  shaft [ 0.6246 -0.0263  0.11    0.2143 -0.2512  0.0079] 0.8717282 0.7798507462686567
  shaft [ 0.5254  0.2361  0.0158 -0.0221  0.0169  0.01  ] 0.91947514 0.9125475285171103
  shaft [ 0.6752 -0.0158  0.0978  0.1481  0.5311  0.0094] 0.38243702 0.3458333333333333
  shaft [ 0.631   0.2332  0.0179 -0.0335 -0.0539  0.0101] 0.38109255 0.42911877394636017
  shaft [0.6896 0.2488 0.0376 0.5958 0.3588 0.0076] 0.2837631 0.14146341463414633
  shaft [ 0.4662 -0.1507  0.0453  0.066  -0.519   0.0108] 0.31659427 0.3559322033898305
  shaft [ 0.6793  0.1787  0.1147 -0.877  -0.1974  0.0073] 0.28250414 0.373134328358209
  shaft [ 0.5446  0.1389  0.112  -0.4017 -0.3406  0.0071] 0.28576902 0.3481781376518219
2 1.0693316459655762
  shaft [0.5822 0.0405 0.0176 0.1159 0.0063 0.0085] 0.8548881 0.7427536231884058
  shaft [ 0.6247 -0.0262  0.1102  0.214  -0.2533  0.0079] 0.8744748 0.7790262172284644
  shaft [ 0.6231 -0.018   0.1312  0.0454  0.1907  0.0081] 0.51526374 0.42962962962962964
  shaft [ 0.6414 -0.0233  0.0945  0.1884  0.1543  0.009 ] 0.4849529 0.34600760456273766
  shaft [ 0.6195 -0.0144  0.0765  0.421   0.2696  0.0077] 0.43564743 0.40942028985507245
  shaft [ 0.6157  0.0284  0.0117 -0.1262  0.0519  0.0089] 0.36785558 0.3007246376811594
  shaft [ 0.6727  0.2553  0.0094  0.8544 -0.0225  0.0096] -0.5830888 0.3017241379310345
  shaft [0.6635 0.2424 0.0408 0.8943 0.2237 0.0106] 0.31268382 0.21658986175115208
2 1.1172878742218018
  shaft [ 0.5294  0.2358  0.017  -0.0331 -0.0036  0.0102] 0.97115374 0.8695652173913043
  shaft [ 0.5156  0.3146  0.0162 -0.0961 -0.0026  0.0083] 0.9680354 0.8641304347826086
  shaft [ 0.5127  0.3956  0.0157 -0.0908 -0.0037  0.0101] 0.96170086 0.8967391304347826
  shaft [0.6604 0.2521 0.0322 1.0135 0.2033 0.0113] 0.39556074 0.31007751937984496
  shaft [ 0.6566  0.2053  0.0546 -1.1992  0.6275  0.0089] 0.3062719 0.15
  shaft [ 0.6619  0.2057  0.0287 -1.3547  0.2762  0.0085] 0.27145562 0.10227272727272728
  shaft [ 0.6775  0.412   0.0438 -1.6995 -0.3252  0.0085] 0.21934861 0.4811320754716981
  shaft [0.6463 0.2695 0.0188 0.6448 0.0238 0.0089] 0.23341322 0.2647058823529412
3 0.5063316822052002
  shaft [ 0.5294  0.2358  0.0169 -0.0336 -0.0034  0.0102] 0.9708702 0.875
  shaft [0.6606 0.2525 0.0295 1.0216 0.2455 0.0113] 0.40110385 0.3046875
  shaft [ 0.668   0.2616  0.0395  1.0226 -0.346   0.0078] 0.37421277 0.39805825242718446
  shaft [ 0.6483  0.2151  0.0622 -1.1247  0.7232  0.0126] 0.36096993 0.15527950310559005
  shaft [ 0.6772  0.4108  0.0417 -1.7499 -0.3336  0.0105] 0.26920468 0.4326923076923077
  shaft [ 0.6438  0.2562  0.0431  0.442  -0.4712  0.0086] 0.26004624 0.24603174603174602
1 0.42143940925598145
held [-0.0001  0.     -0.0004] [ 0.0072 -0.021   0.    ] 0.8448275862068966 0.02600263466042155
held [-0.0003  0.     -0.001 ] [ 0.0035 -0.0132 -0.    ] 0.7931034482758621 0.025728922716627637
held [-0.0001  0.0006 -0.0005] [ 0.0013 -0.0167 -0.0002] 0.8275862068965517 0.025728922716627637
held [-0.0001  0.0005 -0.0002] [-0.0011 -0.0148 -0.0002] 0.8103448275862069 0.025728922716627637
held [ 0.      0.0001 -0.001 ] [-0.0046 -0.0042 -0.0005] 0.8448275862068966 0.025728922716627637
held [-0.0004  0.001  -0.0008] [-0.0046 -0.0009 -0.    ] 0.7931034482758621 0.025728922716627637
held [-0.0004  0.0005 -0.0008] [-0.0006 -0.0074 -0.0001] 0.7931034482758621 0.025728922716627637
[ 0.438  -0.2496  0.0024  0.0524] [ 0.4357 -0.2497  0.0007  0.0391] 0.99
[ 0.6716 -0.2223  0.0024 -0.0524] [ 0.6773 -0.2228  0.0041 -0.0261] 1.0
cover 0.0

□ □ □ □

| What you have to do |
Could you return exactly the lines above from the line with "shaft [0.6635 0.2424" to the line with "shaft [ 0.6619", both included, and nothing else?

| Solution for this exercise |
  shaft [0.6635 0.2424 0.0408 0.8943 0.2237 0.0106] 0.31268382 0.21658986175115208
2 1.1172878742218018
  shaft [ 0.5294  0.2358  0.017  -0.0331 -0.0036  0.0102] 0.97115374 0.8695652173913043
  shaft [ 0.5156  0.3146  0.0162 -0.0961 -0.0026  0.0083] 0.9680354 0.8641304347826086
  shaft [ 0.5127  0.3956  0.0157 -0.0908 -0.0037  0.0101] 0.96170086 0.8967391304347826
  shaft [0.6604 0.2521 0.0322 1.0135 0.2033 0.0113] 0.39556074 0.31007751937984496
  shaft [ 0.6566  0.2053  0.0546 -1.1992  0.6275  0.0089] 0.3062719 0.15
  shaft [ 0.6619  0.2057  0.0287 -1.3547  0.2762  0.0085] 0.27145562 0.10227272727272728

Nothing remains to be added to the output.